Nevada City water customers get more time to pay bills
Nevada City residents who get their water from the city will have some relief after new, more lenient water policies are adopted by the Nevada City Council.
Currently, the city’s municipal code considers a water bill to be delinquent once it is unpaid for 30 days, and allows for water service to be shut off following a 10-day notice.
However, the changes, mandated by Senate Bill 998, mean customers will have at least 60 days to settle their bill before becoming delinquent. The changes also require water utilities to provide written notice at least seven days before service discontinuation, which must contain information on how to avoid an interruption of service as well as procedures for contesting or appealing a bill.
The policy change, on first reading last week, is expected to return to the Nevada City Council for a final vote. State law mandates the changes must be in effect by April 1.
As part of last week’s policy update, the city would not discontinue service during the investigation of a customer dispute or complain, while under an appeal process or while under review for an approved payment plan.

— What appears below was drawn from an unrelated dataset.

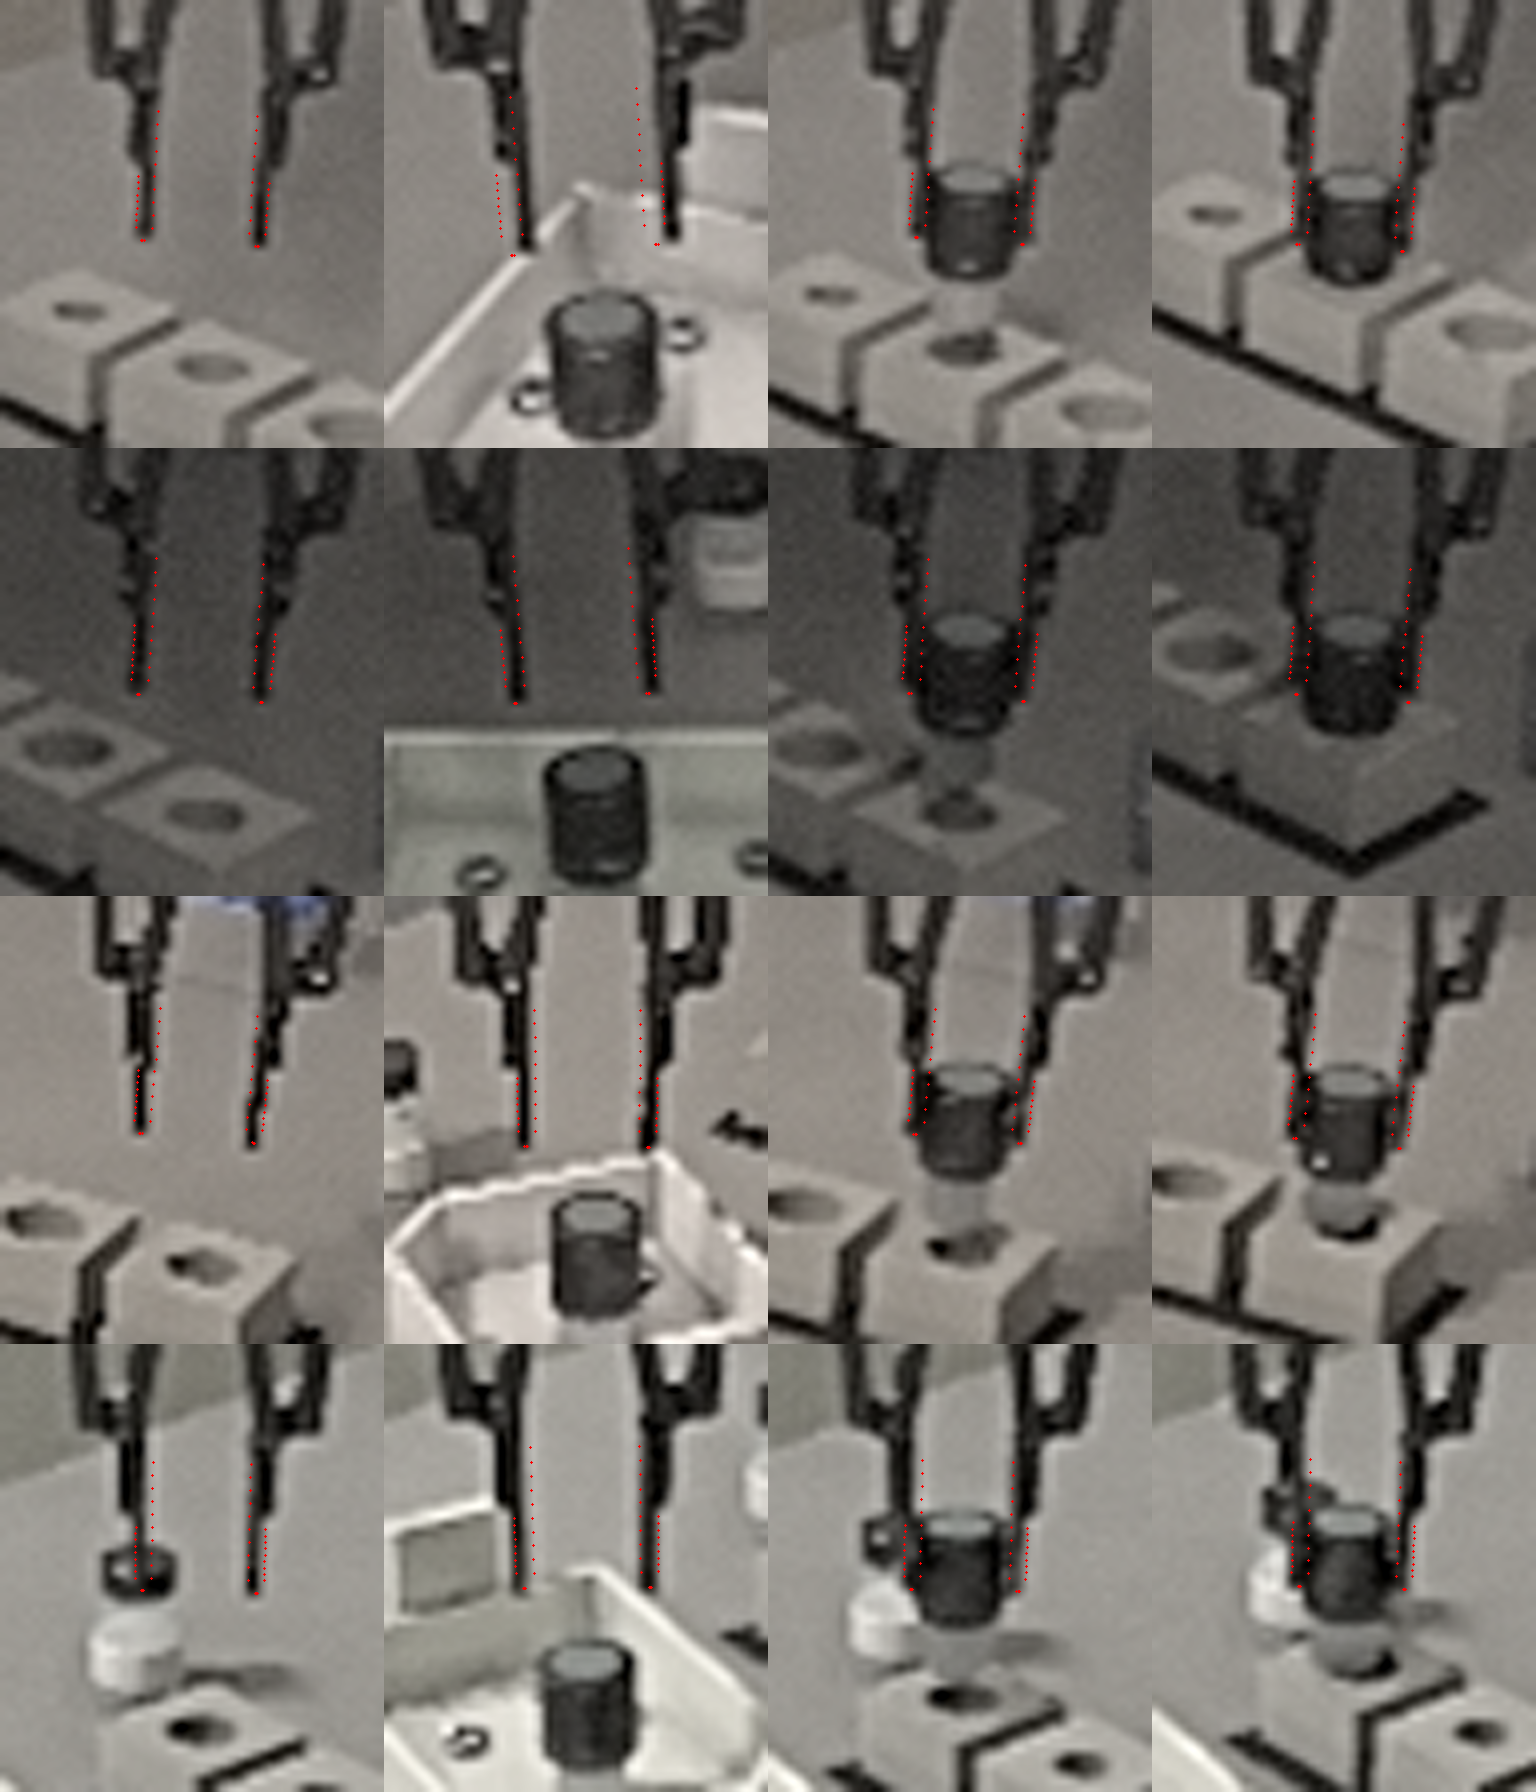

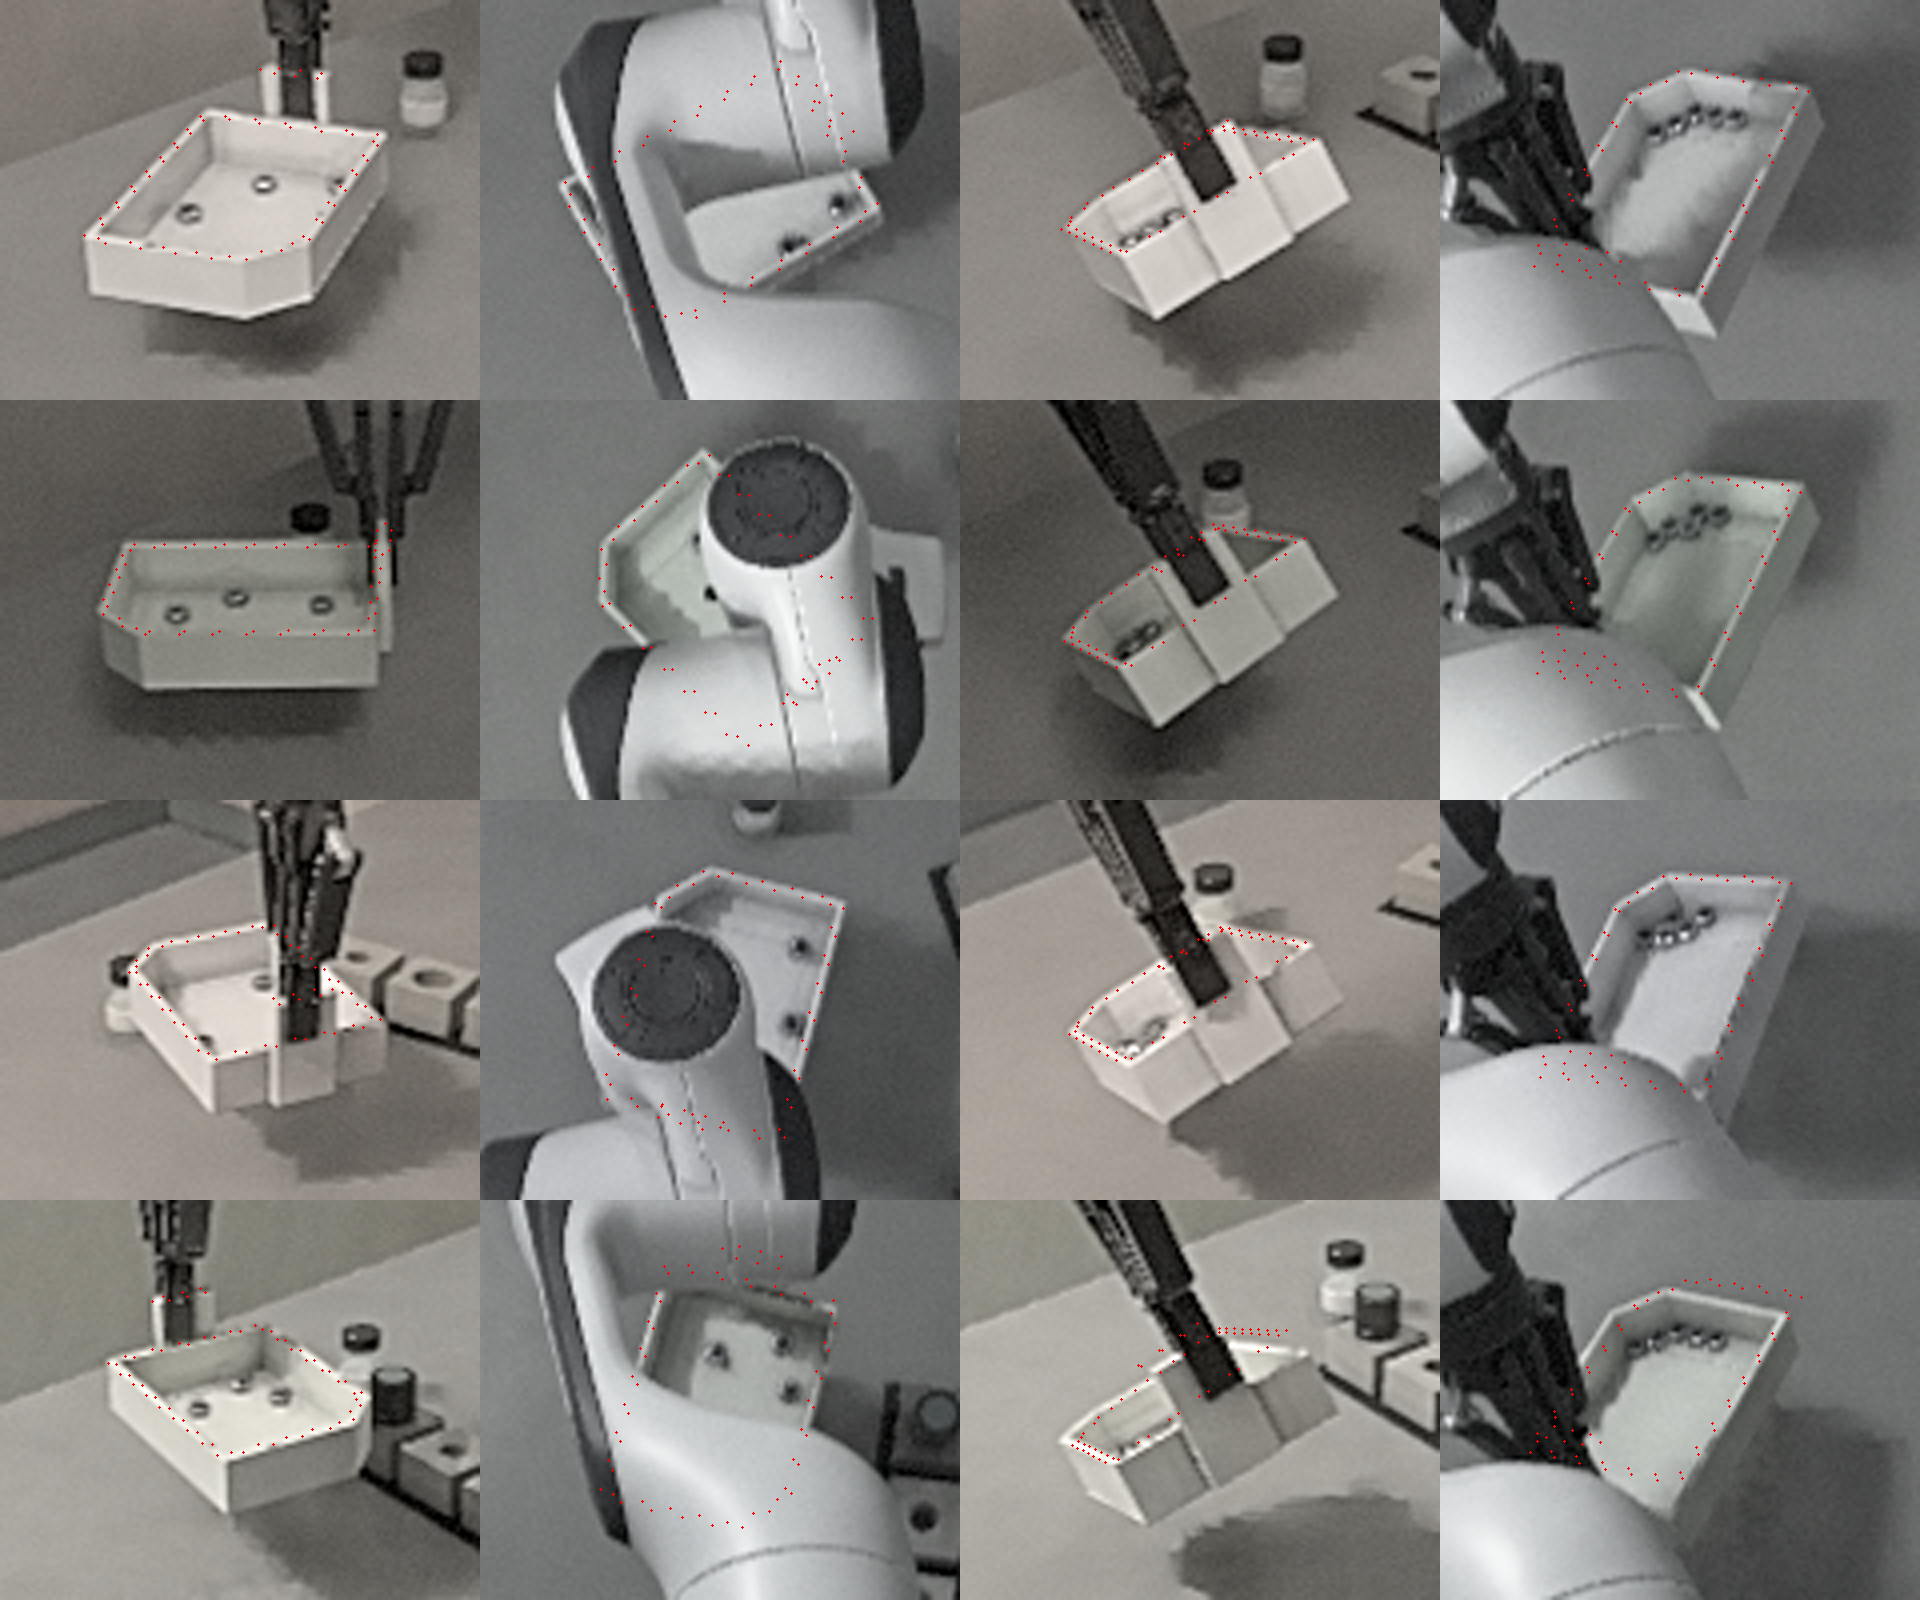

The city would also prohibit service discontinuation for customers whose life would be threatened or face serious risk as certified by a licensed primary caregiver if their water were shut off. In order to receive that benefit, these customers must also demonstrate financial need either by declaring their household income as less than 200% of the federal poverty level — $52,400 for a family of four — or through any member of that household’s enrollment in assistance programs such as CalWORKS, CalFresh, Medi-Cal, the Supplemental Security Income/State Supplementary Payment Program or the California Special Supplemental Nutrition Program for Women, Infants and Children.
These customers must then also enroll in an alternative payment arrangement, which could include time extensions, debt amortization, an alternative payment schedule which would allow less frequent lump sum payments, or a reduced payment at the discretion of the public works director.
Customers whose annual household income is less than twice the federal poverty level also would have the opportunity to waive interest charges on delinquent bills once a year and will have their reconnection fees capped at $50 during normal operating hours.
The new policy would notify tenants when landlords failed to pay their water bills, and allow an opportunity to activate utility services without paying the landlord’s debt.
According to a National Public Radio investigation into water rates in six major Midwest cities, water rates in those cities, like many across the country, have doubled since 2007. In Chicago, average rates for a family of four nearly tripled from 2017 to 2018.
The report points to a sharp decrease in federal spending for water infrastructure, which accounts for a large portion of water costs, as a main contributor to rising water rates.
“Dealing with these aging pipes, including repairing or replacing them or losing untold gallons to leaks, is costing water utilities an increasing amount of money,” the investigation read. “Many cities have been forced to raise rates to deal with decrepit infrastructure — leaking, cracking water pipes that in some places date to the 19th century. With the federal government allocating less money for water infrastructure, most cities have foisted the bill on to their customers, especially those who can least afford it.”
According to a report by the Value of Water Campaign, as federal investment in water infrastructure has plummeted from $76 per person in 1977 to $11 per person in 2014, local investment has not kept up, leaving rate payers to foot a larger portion of the bill. By comparison, the federal government spent about $251 per person on information technology infrastructure; $136 per person on highway infrastructure and $46 per person on energy infrastructure.
“In contrast, over the same time period, the federal government’s share of total public spending on transportation infrastructure (including highways, mass transit, and aviation) has stayed constant at approximately half of total capital spending, with the remainder coming from state and local sources,” the report states. “Per capita spending by local communities has more than doubled in real terms from $45 in 1977 to upwards of $100 per person in 2014. Despite increased contributions from water ratepayers, this report shows that funding for water infrastructure continues to fall far below capital needs.”
Following the National Public Radio report, Chicago announced that starting in March it will no longer shut off water service to customers whose households fall below 150% of the federal poverty level.